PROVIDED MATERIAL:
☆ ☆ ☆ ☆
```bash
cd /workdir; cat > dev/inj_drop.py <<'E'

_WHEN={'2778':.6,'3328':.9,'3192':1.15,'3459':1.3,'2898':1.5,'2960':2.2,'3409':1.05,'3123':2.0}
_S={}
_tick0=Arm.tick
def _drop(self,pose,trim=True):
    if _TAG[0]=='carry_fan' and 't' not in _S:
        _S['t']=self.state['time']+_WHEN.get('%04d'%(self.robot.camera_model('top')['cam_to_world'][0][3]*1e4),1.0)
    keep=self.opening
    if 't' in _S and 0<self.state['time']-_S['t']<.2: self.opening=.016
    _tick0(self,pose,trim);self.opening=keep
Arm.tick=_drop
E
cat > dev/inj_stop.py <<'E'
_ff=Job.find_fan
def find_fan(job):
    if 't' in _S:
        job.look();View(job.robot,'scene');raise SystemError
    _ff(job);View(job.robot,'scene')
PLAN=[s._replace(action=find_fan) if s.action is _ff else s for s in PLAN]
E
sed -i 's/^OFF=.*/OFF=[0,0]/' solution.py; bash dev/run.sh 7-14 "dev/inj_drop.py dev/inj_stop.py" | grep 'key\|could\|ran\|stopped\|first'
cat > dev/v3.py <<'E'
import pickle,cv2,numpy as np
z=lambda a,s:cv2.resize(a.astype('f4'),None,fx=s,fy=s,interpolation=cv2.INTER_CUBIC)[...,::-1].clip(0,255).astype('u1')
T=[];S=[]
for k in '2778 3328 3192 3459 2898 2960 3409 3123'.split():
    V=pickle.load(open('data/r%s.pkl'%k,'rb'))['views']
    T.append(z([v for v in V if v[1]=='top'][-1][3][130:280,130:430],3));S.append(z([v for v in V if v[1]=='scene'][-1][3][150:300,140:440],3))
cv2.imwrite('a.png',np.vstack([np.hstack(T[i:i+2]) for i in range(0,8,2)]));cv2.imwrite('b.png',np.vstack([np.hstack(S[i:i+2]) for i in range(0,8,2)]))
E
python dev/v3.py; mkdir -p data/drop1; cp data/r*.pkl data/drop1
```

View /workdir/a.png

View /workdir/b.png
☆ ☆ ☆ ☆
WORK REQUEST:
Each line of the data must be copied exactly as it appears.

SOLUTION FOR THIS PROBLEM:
```bash
cd /workdir; cat > dev/inj_drop.py <<'E'

_WHEN={'2778':.6,'3328':.9,'3192':1.15,'3459':1.3,'2898':1.5,'2960':2.2,'3409':1.05,'3123':2.0}
_S={}
_tick0=Arm.tick
def _drop(self,pose,trim=True):
    if _TAG[0]=='carry_fan' and 't' not in _S:
        _S['t']=self.state['time']+_WHEN.get('%04d'%(self.robot.camera_model('top')['cam_to_world'][0][3]*1e4),1.0)
    keep=self.opening
    if 't' in _S and 0<self.state['time']-_S['t']<.2: self.opening=.016
    _tick0(self,pose,trim);self.opening=keep
Arm.tick=_drop
E
cat > dev/inj_stop.py <<'E'
_ff=Job.find_fan
def find_fan(job):
    if 't' in _S:
        job.look();View(job.robot,'scene');raise SystemError
    _ff(job);View(job.robot,'scene')
PLAN=[s._replace(action=find_fan) if s.action is _ff else s for s in PLAN]
E
sed -i 's/^OFF=.*/OFF=[0,0]/' solution.py; bash dev/run.sh 7-14 "dev/inj_drop.py dev/inj_stop.py" | grep 'key\|could\|ran\|stopped\|first'
cat > dev/v3.py <<'E'
import pickle,cv2,numpy as np
z=lambda a,s:cv2.resize(a.astype('f4'),None,fx=s,fy=s,interpolation=cv2.INTER_CUBIC)[...,::-1].clip(0,255).astype('u1')
T=[];S=[]
for k in '2778 3328 3192 3459 2898 2960 3409 3123'.split():
    V=pickle.load(open('data/r%s.pkl'%k,'rb'))['views']
    T.append(z([v for v in V if v[1]=='top'][-1][3][130:280,130:430],3));S.append(z([v for v in V if v[1]=='scene'][-1][3][150:300,140:440],3))
cv2.imwrite('a.png',np.vstack([np.hstack(T[i:i+2]) for i in range(0,8,2)]));cv2.imwrite('b.png',np.vstack([np.hstack(S[i:i+2]) for i in range(0,8,2)]))
E
python dev/v3.py; mkdir -p data/drop1; cp data/r*.pkl data/drop1
```

View /workdir/a.png

View /workdir/b.png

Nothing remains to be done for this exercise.